Heav'n shakes, earth trembles, and the forests nod,
When awful thunders speak the voice of God.

However, notwithstanding her love of retirement, and the happy improvement she knew how to make of it, yet her firm belief that her station was the appointment of providence, and her earnest desire of being useful to her relations, whom she regarded with the warmest affection, brought her to submit to the fatigues of her business, to which, during thirty-five years, she applied herself with, the utmost diligence and care.

Amidst such perpetual avocations, and constant attention to business, her improvements in knowledge, and her extensive acquaintance with the best writers, are truly surprising. But she well knew the worth of time, and eagerly laid hold of all her leisure hours, not to lavish them away in fashionable unmeaning amusements; but in the pursuit of what she valued infinitely more, those substantial acquisitions of true wisdom and goodness, which she knew were the noblest ornaments of the reasonable mind, and the only sources of real and permanent happiness: and she was the more desirous of this kind of accomplishments, as she had nothing in her shape to recommend her, being grown, by an accident in her childhood, very irregular in her body, which she had resolution enough often to make the subject of her own pleasantry, drawing this wise inference from it, "That as her person would not recommend her, she must endeavour to cultivate her mind, to make herself agreeable."

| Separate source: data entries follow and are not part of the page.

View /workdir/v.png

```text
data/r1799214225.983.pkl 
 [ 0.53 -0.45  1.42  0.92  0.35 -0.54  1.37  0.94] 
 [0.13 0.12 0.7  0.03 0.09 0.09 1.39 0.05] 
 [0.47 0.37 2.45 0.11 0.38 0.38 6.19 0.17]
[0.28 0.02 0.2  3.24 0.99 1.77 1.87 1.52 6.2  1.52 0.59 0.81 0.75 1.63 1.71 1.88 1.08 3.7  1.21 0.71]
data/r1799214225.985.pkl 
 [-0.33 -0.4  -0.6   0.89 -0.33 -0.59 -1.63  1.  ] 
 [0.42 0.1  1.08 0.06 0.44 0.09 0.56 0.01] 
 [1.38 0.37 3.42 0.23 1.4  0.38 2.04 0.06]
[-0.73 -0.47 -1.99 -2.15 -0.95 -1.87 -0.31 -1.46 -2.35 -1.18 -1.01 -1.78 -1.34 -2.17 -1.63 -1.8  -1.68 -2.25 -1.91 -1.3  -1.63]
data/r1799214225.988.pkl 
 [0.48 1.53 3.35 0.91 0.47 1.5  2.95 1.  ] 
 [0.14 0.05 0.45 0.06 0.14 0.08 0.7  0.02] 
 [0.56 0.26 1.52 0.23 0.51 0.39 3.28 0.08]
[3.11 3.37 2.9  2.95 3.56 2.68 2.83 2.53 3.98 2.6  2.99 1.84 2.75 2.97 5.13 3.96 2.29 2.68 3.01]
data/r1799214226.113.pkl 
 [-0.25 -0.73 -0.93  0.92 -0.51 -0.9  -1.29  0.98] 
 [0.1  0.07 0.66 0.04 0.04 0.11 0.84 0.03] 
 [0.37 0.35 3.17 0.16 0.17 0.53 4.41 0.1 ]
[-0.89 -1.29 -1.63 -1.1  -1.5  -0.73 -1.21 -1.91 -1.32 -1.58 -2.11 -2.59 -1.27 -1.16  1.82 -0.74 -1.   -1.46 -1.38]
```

And indeed this she did with the greatest care; and she had so many excellent qualities in her, that though her first appearance could never create any prejudice in her favour, yet it was impossible to know her without valuing and esteeming her.

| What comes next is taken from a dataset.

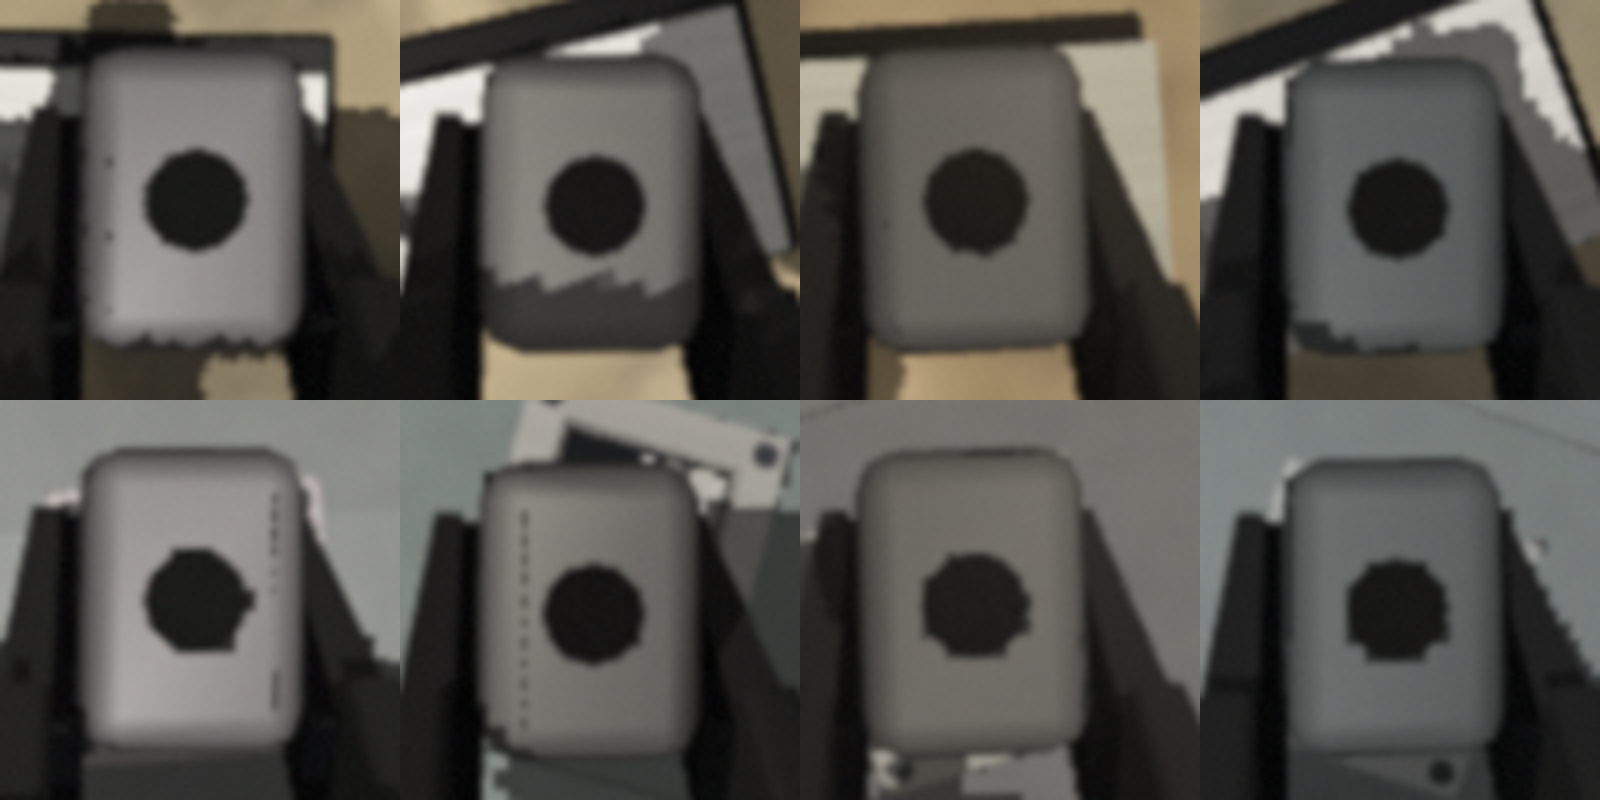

Wherever she professed friendship, it was sincere and cordial to the objects of it; and though she admired whatever was excellent in them, and gave it the commendations it deserved, yet she was not blind to their faults, especially if such as she apprehended to be inconsistent with the character of integrity and virtue. As she thought one of the noblest advantages of real friendship, was the rendering it serviceable mutually to correct, polish, and perfect the characters of those who professed it, and as she was not displeased to be kindly admonished herself for what her friends thought any little disadvantage to her character, so she took the same liberty with others; but used that liberty with such a remarkable propriety, tenderness, and politeness, as made those more sincerely esteem her, with whom she used the greatest freedom, and has lost her no intimacy but with one person, with whom, for particular reasons, she thought herself obliged to break off all correspondence.